An acceptable explanation for the entirety of the delay is not required to make a finding of exceptional circumstances. However, in considering and taking into account the reason for the delay in accordance with s.394(3)(a) of the Act, it is relevant to have regard to whether the applicant has provided an acceptable explanation for the entirety or any part of the delay. The correct approach to be taken was explained by the Full Bench in Stogiannidis v Victorian Frozen Foods Distributors Pty Ltd t/as Richmond Oysters:[7]
“[38] As we have mentioned, the assessment of whether exceptional circumstances exist requires a consideration of all the relevant circumstances. No one factor (such as the reason for the delay) need be found to be exceptional in order to enliven the discretion to extend time. This is so because even though no one factor may be exceptional, in combination with other factors the circumstances may be such as to be regarded as exceptional.

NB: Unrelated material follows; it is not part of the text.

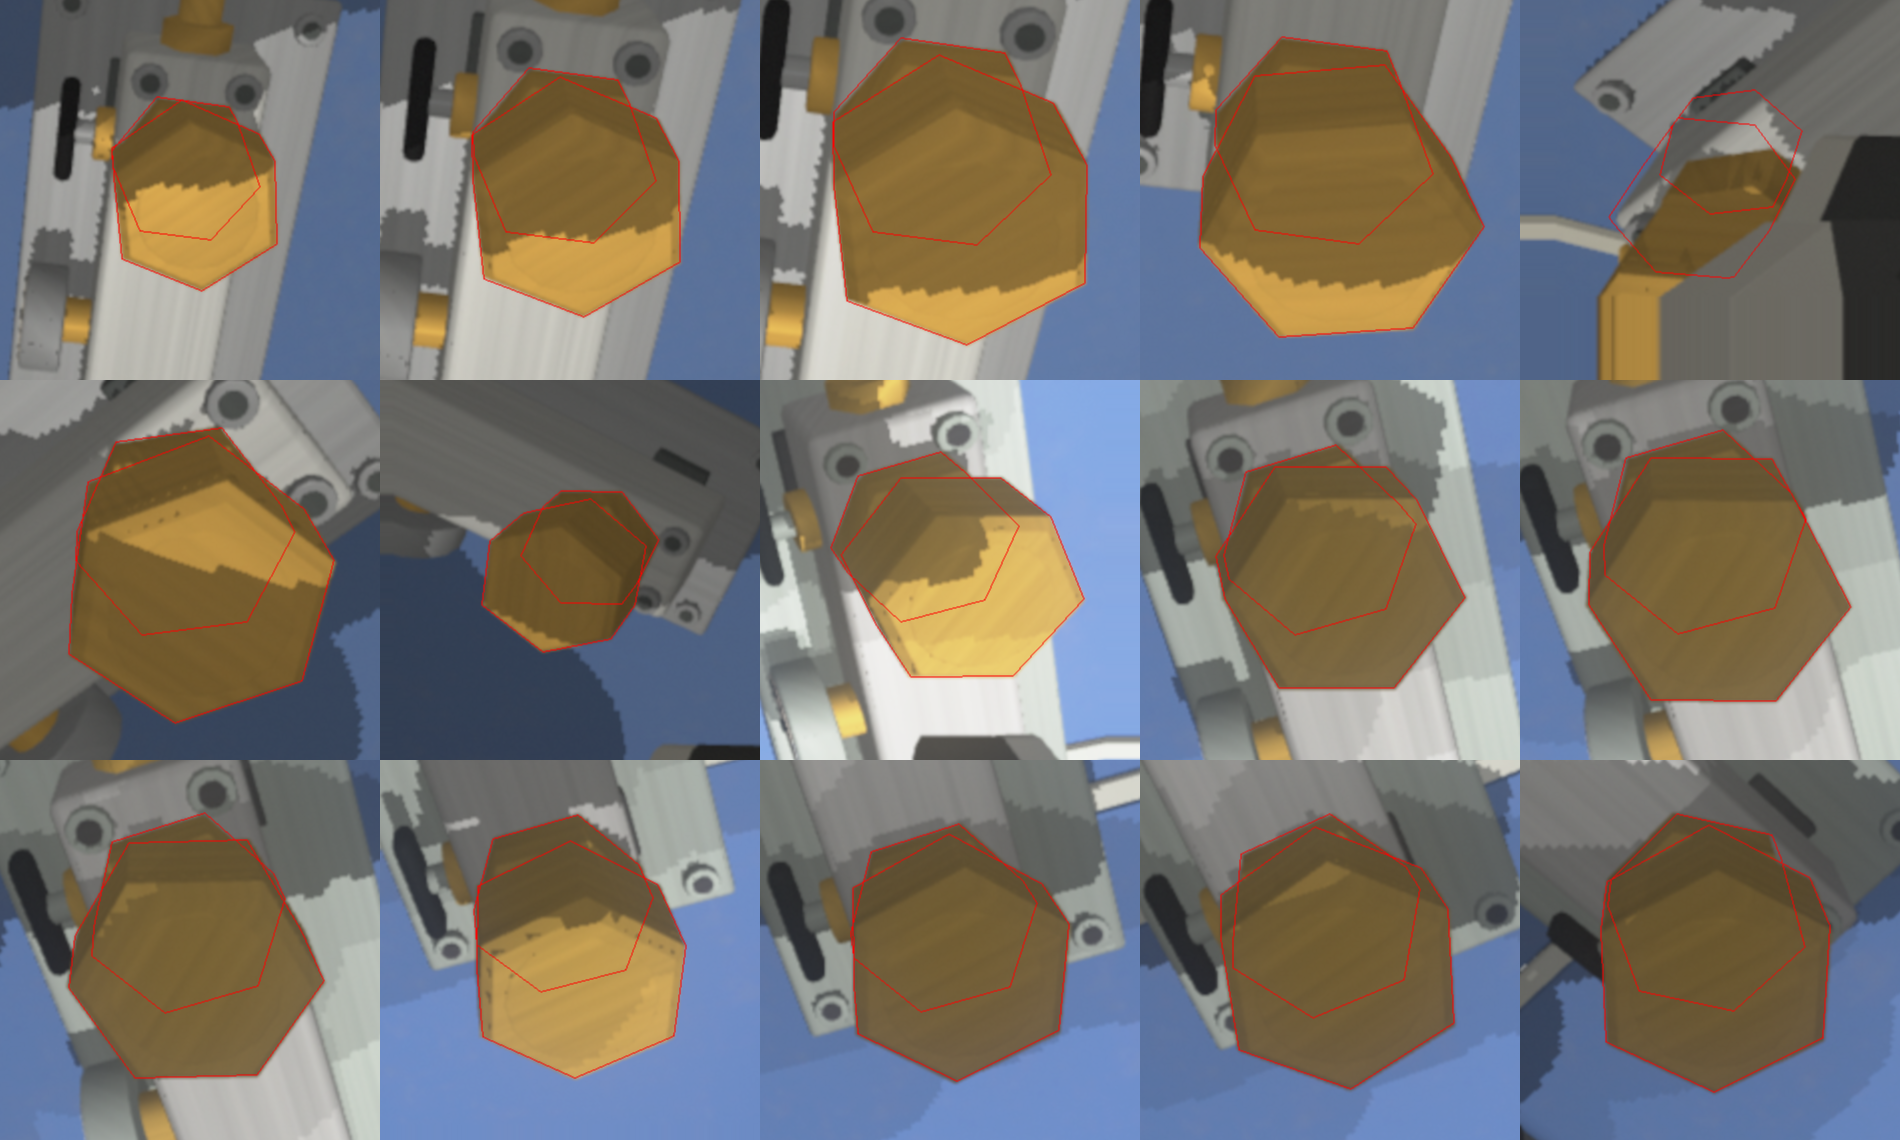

[39] So much is clear from the structure of s.366(2), each of the matters needs to be taken into account in assessing whether there are exceptional circumstances. The individual matters might not, viewed in isolation, be particularly significant, so it is necessary to consider the matters collectively and to ask whether collectively the matters disclose exceptional circumstances. The absence of any explanation for any part of the delay, will usually weigh against an applicant in such an assessment. Similarly a v credible explanation for the entirety of the delay, will usually weigh in the applicant’s favour, though, as we mention later, it is a question of degree and insight. However the ultimate conclusion as to the existence of exceptional circumstances will turn on a consideration of all of the relevant matters and the assignment of appropriate weight to each.
…
[44] As mentioned earlier, the ‘reasons for the delay’ is a factor to be taken into account in deciding whether there are exceptional circumstances. There is no statutory basis for the adoption of a decision rule whereby if the applicant does not provide a credible explanation for the entire period of the delay then the matter in s.366(2)(a) tells against the finding of exceptional circumstances. Common sense would suggest otherwise, it is plainly a question of degree and weight.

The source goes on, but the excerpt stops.